Yesterday, I told all of the prospects and the suspects that our objectives are to teach them the fundamentals of the game of basketball and to teach them the game of basketball. Part of the discovery for them will be to learn how we got to the game as it is today. How has the game evolved and why did it evolve? What was it like back at the beginning of its creation? Some of them may not believe me, but for them to understand the game of basketball will necessitate that they know its history.

Bottom line, I have the awesome privilege of teaching the great game of basketball to a bunch of boys who have been missing out. They don’t know what they’ve been missing, but they’re going to receive a new education…and discover their left hand in the process!

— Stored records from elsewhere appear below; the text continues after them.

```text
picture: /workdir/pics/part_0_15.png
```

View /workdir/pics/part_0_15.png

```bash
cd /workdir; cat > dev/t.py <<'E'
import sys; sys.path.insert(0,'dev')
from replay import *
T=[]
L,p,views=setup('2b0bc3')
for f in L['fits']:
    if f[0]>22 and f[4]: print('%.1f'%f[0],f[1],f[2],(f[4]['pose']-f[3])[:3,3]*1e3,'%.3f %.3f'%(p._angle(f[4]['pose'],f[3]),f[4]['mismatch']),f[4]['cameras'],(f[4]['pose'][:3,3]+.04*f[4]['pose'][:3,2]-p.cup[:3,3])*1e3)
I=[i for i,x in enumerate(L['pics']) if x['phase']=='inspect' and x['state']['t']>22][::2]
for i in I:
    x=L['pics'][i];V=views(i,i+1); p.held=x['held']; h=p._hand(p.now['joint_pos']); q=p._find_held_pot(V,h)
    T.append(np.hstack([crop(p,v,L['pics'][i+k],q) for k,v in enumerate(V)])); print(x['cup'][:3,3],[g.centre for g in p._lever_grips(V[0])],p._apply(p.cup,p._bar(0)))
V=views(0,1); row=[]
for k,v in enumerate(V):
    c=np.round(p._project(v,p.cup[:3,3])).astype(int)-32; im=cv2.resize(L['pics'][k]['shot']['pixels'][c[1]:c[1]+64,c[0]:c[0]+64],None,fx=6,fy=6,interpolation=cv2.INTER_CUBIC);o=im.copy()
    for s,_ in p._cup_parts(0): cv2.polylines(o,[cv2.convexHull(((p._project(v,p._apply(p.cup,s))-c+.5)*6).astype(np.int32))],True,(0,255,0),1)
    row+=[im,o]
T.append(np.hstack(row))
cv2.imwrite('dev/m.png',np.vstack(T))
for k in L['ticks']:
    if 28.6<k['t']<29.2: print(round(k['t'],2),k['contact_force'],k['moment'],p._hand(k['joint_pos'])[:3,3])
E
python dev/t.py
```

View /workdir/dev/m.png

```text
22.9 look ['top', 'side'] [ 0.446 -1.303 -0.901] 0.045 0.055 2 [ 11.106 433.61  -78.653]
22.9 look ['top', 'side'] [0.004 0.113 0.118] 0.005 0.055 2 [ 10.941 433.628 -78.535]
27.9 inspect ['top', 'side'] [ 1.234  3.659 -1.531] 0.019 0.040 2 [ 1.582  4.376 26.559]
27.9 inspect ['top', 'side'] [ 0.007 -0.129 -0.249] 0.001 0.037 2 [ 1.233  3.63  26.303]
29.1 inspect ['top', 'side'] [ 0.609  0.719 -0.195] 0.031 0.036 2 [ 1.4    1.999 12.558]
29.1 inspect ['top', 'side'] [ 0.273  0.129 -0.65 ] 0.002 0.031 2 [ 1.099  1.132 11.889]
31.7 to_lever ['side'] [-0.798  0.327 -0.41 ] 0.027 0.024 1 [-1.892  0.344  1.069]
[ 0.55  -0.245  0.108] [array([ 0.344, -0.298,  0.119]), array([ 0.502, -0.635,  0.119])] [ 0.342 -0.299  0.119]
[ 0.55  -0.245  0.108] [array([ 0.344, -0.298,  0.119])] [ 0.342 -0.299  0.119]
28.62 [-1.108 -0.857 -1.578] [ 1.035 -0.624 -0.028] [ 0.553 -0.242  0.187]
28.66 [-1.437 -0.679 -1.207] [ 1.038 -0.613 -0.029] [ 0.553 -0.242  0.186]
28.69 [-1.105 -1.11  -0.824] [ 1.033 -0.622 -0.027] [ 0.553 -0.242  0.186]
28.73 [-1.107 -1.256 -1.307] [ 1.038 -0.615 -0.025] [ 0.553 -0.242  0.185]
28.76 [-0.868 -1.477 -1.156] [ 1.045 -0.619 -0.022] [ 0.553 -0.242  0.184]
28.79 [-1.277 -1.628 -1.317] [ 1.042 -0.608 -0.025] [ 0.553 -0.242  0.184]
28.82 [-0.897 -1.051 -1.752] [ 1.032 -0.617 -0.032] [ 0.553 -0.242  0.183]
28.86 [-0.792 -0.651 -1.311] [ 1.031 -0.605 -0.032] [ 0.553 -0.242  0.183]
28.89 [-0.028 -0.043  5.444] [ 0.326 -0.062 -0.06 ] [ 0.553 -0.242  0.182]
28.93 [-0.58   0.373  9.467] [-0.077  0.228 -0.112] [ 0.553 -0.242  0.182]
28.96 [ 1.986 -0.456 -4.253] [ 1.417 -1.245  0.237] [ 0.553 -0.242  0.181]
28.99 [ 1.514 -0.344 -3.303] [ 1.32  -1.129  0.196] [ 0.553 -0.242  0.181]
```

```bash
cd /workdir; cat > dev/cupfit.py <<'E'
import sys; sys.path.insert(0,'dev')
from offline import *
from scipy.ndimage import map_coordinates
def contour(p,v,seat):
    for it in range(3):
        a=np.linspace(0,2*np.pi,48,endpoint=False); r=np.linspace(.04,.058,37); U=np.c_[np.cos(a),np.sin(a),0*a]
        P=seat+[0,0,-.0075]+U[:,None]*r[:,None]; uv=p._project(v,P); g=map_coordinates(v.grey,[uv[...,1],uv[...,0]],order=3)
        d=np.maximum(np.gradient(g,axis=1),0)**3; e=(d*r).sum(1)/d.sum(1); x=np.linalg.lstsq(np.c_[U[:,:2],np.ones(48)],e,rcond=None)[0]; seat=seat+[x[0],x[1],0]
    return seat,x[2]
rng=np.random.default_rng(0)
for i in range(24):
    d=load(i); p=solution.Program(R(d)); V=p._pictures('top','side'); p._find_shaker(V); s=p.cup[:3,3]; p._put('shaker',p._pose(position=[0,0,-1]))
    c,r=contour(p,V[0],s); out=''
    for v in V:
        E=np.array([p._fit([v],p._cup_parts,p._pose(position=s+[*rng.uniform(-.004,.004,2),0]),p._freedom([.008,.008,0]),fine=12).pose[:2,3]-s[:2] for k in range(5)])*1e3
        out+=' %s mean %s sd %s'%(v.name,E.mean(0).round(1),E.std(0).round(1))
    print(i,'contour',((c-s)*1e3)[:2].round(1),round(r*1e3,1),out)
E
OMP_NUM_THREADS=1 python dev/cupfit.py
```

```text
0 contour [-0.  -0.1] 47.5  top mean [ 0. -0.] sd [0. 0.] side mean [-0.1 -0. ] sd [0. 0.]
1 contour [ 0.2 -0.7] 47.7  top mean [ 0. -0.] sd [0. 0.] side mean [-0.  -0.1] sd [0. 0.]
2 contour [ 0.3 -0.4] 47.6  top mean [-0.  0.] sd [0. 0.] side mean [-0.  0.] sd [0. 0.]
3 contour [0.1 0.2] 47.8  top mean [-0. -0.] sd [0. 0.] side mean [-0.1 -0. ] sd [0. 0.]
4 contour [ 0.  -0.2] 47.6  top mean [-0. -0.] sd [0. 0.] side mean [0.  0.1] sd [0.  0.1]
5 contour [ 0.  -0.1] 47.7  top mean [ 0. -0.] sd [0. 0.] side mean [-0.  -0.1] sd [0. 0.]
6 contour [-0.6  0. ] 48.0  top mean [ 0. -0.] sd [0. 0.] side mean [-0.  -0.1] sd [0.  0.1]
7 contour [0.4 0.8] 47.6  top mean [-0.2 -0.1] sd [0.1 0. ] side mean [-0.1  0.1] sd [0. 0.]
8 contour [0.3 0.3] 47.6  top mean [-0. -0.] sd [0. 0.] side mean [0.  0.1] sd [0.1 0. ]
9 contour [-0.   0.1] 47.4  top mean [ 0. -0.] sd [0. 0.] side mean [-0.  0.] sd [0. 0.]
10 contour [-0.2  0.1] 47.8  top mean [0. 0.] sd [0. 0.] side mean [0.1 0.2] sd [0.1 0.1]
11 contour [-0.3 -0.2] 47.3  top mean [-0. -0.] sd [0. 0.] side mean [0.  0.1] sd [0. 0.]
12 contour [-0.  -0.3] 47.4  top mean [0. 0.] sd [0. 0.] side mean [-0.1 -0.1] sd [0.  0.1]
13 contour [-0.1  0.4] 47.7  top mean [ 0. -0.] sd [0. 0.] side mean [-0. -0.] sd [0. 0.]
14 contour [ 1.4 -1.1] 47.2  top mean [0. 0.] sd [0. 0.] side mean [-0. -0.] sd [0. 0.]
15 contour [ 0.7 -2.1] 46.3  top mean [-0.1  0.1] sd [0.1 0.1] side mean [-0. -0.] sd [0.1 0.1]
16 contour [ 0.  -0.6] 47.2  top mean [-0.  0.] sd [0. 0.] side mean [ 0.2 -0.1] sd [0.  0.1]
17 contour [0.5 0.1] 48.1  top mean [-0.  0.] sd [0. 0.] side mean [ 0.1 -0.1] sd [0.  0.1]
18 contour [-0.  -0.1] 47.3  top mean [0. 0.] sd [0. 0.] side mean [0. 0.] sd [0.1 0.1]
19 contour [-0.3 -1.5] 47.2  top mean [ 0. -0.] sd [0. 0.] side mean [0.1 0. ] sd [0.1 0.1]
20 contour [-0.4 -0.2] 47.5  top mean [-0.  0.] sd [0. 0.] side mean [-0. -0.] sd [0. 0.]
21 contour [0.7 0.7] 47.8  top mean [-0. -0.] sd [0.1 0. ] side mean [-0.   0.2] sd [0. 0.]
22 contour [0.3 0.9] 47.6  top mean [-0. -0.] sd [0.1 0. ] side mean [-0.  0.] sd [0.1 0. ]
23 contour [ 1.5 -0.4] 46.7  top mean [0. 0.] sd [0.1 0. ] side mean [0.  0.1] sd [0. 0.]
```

A New Appreciation for Old Teammates

October 4, 2021

I’m sitting in a St. Louis hotel room reflecting and chuckling about what once was and how it binds us in a sort of way. For most of the last two days I’ve sat in the living room of Jim and Lynn Fay, along with four other graying guys and their spouses, talking about our days as Judson College (now University) cross country teammates back in the mid-70’s.

I hadn’t seen most of the guys since college, or shortly after. Stan Brown was one of my groomsmen, but each other in a good three and a half decades. Jim Fay and I reconnected last March when he and Lynn were in Colorado for a few days of skiing. Our old coach, Don Kraus, is a Facebook friend but we hadn’t seen each other since 1976. Randy Moore was the grizzled veteran on our team, mostly because he was the only one married, worked maintenance and security for the college, and went to school full-time. he could kiss his wife without being written up for public display of affection. The rest of us could only dream about such a thing. Mike Neisler was the floppy-haired kid with the great laugh.

And so we came together and reminisced about team trips and retreats, our lack of funds that always had us camping out instead of staying in hotel rooms, the fun runs, and failed romances, the deaths of Marc Didier and Donna Shotwell that motivated us to look deep inside ourselves for more heart and effort as the way we could honor their memories.

We talked about, and had our own celebration of life service, for Dr. Stuart Ryder, who was our team training-in-training and also our coach. Most of all, though, we realized how much we appreciated one another and the impact of our team experiences had upon our lives. It wasn’t so much about running, but about relationships. We remembered the pains of our journey together, but even more, we treasured the personableness of being a part of a small college team.

As I sit here pondering I’m experiencing, if it’s possible, a strange mixture of joy and sadness. The joy sprays out of my soul in the realization of how blessed I am to have been a part of such a team, the camaraderie, the brotherhood. The sadness echoes within my spirit because of the reality of having to say farewell to one another. The richness of our experience this weekend made the last hugs on one another this afternoon even more difficult. Sometimes that’s how it is. The preciousness of our friendships has a way of causing the sorrow to be more intense.

But we wouldn’t change it for anything!